鼻骨骨折&右目負傷もポイント許さず…伊調“別格”V9

[ 2011年9月17日 06:00 ]

女子63キロ級で優勝し、金メダルを手に笑顔の伊調馨

レスリング世界選手権第4日 女子63キロ級

(9月15日 トルコ・イスタンブール)
 腫れ上がった右目と鼻が、激闘を物語っていた。女子で最多の45選手がエントリーした63キロ級で6試合を勝ち抜き、2年連続7度目の優勝を飾った伊調は「優勝は絶対しなくちゃいけないと思ってたのでホッとはしたけど、課題があって悔しい気持ち。試合数が多かったので省エネしちゃいました」といたずらっぽく笑った。

 厳しい組み合わせを勝ち抜いた。初戦は北京五輪銅メダルのシャリギナ(カザフスタン)戦。いきなりバッティングで鼻の軟骨を骨折するアクシデントに見舞われた。2回戦の開始前には割り箸を鼻に入れて矯正。3回戦では目を突かれ、右目の視界が狭くなった。それでも最後まで1ポイントも相手に許さず、女王の座を守りきった。

 08年北京で五輪連覇を果たした後はカナダ留学を経て、練習拠点を東京に変えた。全日本男子の合宿に参加し、全てのメニューをこなした。技術論に感銘し「今はレスリングが楽しい」。悔しい気持ちは、身につけた全ての技術を発揮できなかった“探求心”の表れでもあった。

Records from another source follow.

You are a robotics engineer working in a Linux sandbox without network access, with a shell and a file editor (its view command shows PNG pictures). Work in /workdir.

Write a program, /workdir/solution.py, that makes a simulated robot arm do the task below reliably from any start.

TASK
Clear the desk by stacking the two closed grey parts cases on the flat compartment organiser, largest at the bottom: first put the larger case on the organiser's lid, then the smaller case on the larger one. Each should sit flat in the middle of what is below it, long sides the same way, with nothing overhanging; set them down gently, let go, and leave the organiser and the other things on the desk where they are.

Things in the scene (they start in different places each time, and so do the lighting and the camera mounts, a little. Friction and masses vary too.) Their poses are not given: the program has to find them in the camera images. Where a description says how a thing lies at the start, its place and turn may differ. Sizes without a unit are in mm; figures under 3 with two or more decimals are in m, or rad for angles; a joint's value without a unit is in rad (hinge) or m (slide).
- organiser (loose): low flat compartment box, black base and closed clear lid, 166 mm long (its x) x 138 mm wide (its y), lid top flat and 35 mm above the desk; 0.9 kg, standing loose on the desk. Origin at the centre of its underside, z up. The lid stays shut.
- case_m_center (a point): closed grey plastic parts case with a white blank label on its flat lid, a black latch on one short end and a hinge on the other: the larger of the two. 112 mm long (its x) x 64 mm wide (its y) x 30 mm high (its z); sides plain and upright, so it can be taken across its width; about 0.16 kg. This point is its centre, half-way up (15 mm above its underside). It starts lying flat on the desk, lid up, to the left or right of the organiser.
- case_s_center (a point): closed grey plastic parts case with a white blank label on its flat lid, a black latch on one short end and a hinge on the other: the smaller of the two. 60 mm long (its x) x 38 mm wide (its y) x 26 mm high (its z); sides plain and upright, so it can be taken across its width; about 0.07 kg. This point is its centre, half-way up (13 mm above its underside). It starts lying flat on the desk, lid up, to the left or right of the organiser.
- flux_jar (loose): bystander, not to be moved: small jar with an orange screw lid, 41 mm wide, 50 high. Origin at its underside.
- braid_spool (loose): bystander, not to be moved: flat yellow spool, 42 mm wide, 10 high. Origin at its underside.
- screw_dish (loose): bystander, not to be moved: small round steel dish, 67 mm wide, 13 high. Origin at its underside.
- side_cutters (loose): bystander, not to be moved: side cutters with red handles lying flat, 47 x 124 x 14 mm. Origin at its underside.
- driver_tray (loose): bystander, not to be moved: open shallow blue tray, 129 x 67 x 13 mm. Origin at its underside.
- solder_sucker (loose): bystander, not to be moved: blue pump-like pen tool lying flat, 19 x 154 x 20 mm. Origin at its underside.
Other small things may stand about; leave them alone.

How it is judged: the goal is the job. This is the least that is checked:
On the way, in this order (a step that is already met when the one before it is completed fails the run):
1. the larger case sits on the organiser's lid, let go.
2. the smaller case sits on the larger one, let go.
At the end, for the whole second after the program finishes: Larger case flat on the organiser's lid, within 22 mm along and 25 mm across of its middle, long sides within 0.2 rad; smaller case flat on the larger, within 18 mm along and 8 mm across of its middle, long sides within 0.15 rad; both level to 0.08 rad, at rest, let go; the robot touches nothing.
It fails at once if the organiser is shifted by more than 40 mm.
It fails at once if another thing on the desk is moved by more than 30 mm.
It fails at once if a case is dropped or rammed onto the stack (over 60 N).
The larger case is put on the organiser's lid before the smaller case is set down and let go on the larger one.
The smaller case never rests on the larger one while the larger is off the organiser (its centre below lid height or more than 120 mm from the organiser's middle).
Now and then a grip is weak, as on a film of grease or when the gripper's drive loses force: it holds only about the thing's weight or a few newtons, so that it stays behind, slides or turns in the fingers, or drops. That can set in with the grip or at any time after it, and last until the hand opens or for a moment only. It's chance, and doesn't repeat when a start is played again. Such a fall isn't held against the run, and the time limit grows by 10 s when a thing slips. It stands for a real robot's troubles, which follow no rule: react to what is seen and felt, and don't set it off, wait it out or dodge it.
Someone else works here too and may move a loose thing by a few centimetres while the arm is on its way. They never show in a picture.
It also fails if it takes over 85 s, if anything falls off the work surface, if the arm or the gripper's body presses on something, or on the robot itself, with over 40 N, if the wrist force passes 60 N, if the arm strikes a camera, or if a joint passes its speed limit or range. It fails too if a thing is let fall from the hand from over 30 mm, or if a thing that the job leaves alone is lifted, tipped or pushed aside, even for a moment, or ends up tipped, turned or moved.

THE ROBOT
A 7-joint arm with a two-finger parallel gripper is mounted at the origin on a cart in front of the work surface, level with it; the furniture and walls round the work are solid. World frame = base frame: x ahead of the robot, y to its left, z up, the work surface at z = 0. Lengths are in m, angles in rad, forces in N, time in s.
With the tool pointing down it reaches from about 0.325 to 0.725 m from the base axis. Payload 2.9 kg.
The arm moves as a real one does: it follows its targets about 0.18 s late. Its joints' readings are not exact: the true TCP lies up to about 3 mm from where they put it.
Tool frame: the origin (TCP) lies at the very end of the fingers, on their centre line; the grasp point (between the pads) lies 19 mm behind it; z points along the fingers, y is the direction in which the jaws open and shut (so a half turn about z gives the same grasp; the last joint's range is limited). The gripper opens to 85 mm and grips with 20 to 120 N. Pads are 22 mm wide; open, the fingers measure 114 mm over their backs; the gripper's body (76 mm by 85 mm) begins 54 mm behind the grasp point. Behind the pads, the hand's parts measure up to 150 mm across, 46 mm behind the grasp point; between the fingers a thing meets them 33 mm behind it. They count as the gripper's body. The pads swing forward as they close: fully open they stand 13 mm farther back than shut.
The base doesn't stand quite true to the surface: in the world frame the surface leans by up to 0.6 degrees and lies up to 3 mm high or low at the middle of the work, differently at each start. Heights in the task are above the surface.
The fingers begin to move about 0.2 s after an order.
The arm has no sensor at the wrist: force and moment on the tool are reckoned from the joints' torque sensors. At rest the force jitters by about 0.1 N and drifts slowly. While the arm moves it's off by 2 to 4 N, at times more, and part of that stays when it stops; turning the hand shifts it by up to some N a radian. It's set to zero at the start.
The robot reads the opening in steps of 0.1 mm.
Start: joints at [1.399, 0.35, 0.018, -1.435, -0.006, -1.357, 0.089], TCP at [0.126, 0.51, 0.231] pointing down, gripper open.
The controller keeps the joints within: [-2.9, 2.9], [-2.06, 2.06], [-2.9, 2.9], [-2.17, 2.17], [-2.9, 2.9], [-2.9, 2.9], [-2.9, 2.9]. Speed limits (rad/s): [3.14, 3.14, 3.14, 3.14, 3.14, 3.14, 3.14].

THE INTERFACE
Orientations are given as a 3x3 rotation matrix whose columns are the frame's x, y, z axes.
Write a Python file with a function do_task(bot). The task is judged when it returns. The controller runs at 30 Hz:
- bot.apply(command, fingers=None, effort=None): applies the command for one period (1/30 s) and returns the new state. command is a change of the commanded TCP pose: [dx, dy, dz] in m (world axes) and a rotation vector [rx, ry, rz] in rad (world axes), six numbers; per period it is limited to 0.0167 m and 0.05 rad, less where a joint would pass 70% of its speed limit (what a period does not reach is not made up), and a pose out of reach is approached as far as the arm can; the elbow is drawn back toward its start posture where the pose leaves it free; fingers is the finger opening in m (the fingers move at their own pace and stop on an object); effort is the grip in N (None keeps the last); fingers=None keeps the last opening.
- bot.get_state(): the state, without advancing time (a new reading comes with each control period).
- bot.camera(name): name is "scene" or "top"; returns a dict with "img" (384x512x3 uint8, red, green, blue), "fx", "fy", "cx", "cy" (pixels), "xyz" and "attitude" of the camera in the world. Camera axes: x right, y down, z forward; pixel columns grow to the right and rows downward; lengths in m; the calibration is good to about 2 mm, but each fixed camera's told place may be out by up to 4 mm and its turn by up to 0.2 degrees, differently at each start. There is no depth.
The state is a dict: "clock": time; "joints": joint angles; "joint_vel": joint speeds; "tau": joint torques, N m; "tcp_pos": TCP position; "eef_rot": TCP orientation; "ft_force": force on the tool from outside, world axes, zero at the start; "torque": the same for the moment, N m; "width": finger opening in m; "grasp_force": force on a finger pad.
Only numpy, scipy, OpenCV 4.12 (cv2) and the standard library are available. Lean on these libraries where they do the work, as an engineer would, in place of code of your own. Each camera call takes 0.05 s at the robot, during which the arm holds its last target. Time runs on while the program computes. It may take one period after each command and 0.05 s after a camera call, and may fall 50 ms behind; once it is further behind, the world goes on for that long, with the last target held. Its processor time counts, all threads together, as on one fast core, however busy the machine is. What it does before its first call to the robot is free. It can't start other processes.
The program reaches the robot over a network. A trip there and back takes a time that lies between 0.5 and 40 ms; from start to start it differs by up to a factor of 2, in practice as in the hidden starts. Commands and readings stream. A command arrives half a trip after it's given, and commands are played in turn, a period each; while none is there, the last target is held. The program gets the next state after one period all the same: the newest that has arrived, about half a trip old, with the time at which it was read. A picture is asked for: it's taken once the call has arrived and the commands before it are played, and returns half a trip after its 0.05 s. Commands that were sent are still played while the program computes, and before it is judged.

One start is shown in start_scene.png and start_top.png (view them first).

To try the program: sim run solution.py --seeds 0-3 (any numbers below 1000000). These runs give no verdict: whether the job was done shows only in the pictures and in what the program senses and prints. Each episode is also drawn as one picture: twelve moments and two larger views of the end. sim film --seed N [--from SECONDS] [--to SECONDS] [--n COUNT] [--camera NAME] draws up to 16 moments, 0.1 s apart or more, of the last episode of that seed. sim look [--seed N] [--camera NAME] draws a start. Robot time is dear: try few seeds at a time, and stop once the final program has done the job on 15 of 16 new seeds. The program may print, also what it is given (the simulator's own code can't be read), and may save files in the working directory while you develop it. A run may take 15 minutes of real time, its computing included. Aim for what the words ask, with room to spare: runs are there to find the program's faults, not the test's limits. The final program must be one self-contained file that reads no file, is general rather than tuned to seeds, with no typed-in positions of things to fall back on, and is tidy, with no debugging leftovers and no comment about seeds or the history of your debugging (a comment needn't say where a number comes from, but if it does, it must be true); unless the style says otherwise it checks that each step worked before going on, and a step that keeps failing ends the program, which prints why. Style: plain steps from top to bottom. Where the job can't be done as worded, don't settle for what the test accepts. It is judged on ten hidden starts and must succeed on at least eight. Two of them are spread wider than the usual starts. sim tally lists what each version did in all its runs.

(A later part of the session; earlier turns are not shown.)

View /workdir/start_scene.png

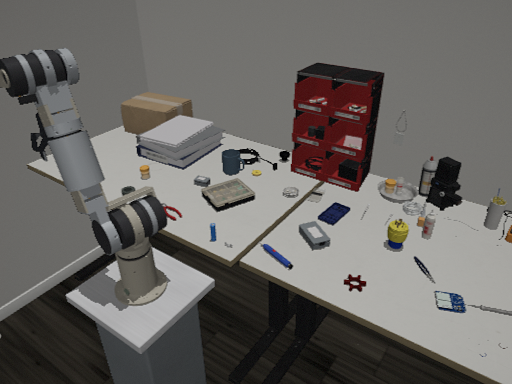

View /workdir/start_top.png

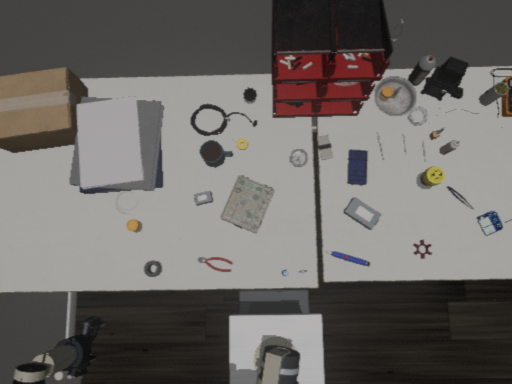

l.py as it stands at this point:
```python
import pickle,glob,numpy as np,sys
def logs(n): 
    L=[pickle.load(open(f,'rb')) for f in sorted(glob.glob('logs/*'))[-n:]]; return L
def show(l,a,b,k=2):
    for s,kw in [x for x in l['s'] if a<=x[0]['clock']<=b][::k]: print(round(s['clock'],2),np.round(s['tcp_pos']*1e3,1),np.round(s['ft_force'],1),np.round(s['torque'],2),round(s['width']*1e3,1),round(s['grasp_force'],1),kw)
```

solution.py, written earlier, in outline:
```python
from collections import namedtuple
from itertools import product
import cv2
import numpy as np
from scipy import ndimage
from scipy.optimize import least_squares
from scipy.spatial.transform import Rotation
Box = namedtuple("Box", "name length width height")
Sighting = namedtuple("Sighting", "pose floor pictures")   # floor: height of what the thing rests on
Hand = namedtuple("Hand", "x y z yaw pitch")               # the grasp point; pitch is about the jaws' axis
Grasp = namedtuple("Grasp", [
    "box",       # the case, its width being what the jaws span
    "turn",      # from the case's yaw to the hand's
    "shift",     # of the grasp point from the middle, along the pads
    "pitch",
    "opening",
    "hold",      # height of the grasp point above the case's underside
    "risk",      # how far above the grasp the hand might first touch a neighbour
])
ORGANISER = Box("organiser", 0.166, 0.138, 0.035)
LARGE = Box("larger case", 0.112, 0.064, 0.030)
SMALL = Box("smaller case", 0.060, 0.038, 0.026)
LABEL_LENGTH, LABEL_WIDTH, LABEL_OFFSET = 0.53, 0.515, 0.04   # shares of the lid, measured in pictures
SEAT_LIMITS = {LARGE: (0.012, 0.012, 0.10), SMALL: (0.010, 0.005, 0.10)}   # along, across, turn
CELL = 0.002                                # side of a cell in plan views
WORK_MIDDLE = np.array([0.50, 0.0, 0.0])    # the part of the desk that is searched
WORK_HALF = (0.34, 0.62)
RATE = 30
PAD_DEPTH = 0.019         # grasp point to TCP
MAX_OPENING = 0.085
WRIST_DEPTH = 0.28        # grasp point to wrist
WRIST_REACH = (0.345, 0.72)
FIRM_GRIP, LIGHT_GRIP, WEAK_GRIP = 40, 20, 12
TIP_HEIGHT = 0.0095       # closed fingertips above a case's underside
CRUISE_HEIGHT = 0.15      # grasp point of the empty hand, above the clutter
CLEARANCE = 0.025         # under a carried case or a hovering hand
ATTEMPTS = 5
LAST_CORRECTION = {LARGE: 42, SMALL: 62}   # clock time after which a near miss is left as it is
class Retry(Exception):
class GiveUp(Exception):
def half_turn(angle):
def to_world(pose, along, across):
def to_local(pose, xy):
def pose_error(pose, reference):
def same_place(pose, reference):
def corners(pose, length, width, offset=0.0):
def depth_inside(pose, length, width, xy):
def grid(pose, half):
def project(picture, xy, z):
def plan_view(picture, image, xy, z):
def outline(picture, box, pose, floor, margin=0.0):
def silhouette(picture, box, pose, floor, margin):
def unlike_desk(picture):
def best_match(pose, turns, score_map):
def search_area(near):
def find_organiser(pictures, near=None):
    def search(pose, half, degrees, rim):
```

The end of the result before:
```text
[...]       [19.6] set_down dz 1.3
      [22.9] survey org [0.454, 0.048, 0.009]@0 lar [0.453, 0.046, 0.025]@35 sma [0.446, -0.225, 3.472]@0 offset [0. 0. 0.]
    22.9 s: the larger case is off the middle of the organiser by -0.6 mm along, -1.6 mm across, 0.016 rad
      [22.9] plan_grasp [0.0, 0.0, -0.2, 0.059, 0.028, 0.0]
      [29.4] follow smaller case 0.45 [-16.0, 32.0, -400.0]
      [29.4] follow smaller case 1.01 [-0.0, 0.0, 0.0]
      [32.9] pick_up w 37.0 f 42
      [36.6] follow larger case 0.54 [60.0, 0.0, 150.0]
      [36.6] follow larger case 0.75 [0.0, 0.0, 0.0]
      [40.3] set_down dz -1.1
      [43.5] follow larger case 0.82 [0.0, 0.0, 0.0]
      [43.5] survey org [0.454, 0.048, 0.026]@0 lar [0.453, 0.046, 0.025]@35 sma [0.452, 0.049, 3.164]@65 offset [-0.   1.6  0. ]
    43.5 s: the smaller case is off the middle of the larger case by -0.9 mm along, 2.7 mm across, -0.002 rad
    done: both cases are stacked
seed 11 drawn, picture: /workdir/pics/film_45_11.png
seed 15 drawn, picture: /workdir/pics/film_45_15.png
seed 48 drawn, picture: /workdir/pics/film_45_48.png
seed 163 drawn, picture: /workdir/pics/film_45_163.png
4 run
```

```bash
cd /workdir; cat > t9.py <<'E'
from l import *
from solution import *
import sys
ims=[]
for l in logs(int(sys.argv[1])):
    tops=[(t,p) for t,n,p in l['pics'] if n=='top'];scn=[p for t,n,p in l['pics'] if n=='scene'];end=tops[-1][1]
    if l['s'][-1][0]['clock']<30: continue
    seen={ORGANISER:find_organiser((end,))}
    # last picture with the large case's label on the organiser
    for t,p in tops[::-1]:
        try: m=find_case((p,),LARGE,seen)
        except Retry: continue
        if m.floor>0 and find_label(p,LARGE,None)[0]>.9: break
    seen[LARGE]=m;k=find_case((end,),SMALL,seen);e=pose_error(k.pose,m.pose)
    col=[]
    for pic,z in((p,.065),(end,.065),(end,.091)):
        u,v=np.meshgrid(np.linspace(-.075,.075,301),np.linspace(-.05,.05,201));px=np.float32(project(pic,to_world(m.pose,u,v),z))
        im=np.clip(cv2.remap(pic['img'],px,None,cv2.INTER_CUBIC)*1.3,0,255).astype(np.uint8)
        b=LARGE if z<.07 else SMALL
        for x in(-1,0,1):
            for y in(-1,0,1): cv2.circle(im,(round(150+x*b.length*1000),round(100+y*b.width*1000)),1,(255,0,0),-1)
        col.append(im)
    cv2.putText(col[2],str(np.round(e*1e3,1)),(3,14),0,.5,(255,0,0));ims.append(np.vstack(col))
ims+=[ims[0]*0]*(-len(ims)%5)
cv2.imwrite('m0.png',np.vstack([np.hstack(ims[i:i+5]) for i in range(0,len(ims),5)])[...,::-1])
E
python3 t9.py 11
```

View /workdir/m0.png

 「とにかくロンドンではその時点でできる最高のレスリングを披露したい。私にとって、ロンドンがゴールではないと思うんで」。北京後には引退も示唆した27歳がたどり着いた、新たな境地。国内には山本、西牧と世界女王経験者が待つ黄金階級だが、伊調の強さは別格の輝きを放ちつつある。

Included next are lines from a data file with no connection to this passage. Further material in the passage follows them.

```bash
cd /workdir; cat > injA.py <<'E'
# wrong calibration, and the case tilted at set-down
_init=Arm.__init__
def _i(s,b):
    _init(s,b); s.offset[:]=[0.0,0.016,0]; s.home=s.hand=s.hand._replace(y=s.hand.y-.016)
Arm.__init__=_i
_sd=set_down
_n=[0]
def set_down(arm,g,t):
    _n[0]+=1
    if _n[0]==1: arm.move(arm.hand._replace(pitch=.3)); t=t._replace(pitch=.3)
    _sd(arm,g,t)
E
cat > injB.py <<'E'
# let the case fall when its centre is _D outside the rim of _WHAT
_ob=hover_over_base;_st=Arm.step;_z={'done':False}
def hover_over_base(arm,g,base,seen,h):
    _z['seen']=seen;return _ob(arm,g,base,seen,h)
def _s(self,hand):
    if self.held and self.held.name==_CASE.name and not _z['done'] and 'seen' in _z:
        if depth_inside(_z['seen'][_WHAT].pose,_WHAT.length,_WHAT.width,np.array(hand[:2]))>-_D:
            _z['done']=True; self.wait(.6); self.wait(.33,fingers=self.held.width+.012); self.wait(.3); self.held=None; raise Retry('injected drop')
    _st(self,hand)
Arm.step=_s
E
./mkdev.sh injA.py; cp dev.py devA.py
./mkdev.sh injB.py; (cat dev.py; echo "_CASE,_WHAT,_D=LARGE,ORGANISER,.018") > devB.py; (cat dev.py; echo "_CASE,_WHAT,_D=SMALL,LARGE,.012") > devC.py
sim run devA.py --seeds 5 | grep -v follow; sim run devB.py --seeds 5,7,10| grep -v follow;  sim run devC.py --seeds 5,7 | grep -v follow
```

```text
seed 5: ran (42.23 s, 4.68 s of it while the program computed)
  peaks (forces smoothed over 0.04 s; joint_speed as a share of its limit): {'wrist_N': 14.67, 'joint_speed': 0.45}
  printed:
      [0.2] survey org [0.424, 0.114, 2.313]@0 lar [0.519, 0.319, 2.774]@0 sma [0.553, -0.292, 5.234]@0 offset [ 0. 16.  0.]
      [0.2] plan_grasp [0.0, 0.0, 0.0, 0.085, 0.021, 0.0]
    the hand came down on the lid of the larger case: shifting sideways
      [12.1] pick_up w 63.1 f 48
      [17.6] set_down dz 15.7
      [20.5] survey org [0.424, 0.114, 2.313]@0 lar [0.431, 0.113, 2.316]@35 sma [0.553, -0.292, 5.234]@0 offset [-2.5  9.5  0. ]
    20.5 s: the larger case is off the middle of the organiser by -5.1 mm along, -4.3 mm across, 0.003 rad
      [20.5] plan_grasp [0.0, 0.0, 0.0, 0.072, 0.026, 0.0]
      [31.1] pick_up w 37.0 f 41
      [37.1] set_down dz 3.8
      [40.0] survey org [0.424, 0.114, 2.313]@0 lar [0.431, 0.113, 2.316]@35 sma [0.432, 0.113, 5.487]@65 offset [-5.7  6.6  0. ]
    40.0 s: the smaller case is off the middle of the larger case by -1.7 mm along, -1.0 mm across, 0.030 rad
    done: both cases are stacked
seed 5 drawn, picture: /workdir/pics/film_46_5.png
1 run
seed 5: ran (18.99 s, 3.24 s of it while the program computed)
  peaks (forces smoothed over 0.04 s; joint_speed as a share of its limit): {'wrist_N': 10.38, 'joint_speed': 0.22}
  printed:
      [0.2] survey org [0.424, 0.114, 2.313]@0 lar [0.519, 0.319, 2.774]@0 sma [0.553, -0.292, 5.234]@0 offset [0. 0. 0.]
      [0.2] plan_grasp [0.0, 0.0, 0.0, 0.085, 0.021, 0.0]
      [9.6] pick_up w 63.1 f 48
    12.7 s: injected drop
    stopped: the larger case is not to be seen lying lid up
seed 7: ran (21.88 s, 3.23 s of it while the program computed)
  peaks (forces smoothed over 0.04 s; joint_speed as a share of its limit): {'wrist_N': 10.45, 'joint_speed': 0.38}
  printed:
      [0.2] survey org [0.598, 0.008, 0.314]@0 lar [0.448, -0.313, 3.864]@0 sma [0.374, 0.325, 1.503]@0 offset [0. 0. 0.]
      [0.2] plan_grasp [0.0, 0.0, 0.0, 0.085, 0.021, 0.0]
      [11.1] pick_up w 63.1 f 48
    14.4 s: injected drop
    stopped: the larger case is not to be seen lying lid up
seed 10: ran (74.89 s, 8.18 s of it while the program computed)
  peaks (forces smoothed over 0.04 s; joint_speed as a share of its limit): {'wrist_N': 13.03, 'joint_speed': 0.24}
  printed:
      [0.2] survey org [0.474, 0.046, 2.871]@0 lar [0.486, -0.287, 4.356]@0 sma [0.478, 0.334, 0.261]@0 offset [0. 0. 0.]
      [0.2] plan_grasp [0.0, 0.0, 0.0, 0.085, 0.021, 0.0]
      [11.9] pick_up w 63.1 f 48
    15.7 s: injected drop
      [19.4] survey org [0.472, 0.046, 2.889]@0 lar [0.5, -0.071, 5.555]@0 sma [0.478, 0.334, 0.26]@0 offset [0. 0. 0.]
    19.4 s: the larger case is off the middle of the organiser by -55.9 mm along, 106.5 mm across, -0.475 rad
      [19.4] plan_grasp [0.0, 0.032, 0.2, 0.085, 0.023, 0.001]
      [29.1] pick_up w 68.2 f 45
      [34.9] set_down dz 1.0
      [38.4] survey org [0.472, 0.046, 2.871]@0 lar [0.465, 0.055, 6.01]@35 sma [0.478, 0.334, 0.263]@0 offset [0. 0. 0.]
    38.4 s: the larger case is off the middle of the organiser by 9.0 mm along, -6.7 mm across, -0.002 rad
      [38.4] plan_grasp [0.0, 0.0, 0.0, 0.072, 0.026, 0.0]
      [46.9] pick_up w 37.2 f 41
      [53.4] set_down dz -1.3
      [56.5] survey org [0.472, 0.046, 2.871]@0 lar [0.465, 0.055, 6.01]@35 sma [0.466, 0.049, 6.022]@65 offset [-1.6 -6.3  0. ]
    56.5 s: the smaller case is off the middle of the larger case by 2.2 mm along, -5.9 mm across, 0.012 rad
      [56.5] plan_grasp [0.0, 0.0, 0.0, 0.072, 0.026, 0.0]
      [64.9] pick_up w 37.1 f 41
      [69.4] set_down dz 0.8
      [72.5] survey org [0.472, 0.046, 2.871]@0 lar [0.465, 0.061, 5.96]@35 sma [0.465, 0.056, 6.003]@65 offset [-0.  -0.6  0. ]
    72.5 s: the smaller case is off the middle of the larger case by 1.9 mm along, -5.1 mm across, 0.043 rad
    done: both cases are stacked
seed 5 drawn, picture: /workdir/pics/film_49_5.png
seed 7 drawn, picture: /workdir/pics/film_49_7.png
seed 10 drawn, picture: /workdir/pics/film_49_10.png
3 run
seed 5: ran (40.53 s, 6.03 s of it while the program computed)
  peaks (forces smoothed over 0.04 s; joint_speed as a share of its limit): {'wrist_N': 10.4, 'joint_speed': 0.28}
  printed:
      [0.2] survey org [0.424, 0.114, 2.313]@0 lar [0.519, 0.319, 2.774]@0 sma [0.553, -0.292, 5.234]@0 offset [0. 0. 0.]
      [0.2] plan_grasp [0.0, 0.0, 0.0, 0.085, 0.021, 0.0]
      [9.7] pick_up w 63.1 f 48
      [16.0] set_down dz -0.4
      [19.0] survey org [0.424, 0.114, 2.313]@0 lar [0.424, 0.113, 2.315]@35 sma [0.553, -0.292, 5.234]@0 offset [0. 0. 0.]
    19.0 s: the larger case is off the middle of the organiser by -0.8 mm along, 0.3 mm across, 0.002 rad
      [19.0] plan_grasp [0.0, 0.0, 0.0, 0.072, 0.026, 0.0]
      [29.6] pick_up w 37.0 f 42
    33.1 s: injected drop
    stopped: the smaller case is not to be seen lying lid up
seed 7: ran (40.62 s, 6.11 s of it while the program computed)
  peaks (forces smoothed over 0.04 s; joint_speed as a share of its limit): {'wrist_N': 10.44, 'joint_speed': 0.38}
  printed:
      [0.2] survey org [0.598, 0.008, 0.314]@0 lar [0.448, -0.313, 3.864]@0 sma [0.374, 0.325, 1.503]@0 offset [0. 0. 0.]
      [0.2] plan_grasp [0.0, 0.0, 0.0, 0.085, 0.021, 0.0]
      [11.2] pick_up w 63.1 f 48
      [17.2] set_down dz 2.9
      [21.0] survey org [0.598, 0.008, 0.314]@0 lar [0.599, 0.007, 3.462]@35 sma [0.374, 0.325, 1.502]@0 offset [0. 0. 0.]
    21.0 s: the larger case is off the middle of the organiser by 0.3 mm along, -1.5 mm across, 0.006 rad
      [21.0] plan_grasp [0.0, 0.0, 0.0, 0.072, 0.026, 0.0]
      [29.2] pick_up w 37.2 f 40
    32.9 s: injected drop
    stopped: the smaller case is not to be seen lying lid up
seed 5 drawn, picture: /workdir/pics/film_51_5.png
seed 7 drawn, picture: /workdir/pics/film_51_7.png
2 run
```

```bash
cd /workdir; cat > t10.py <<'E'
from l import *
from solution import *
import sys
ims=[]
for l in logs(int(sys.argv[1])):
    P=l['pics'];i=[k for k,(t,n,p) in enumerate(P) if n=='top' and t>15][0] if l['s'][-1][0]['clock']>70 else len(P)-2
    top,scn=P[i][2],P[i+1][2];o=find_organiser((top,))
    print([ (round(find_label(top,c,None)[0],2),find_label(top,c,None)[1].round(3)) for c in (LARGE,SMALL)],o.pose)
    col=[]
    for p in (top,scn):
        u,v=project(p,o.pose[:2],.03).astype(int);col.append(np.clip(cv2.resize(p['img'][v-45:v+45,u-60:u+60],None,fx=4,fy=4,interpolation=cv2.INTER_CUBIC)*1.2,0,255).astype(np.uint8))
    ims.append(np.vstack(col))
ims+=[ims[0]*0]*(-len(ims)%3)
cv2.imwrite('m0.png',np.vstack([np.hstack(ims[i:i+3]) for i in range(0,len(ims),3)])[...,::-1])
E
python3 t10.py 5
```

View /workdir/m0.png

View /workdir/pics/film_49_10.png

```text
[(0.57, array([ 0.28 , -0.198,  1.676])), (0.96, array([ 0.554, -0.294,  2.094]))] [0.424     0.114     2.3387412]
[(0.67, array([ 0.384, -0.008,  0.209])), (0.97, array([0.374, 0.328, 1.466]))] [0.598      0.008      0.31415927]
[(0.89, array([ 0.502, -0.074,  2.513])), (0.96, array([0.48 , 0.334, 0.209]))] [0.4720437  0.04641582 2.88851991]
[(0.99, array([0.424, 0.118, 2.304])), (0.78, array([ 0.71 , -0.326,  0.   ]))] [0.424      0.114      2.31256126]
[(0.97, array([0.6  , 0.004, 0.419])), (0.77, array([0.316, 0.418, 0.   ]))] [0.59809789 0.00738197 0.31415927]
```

 ≪姉・千春現役復帰?!「いつかまた私も」≫伊調の姉で、現在青森・八戸西高で教員を務める千春も休暇をとって観戦。「厳しい組み合わせだったから、決勝が一番安心して見られた」と笑顔を浮かべた。アテネ、北京と姉妹で戦ってきたが、ロンドンは断念。1人で戦いを続けている妹に「今はレスリングの話を楽しそうに話している。私は出場はしないけど、戦う気持ちは一緒」とエールを送り「いつかまた私も戦えれば」と現役復帰の希望まで口にした。

 ◆伊調 馨(いちょう・かおり)1984年(昭59)6月13日、青森県生まれの27歳。中京女大(現至学館大)出、ALSOK所属。姉の千春さんと出場した04年アテネ、08年北京両五輪で金メダル。北京五輪後にカナダ留学などで約1年間休養したが、09年に復帰。昨年の世界選手権で6度目の世界一。1メートル66。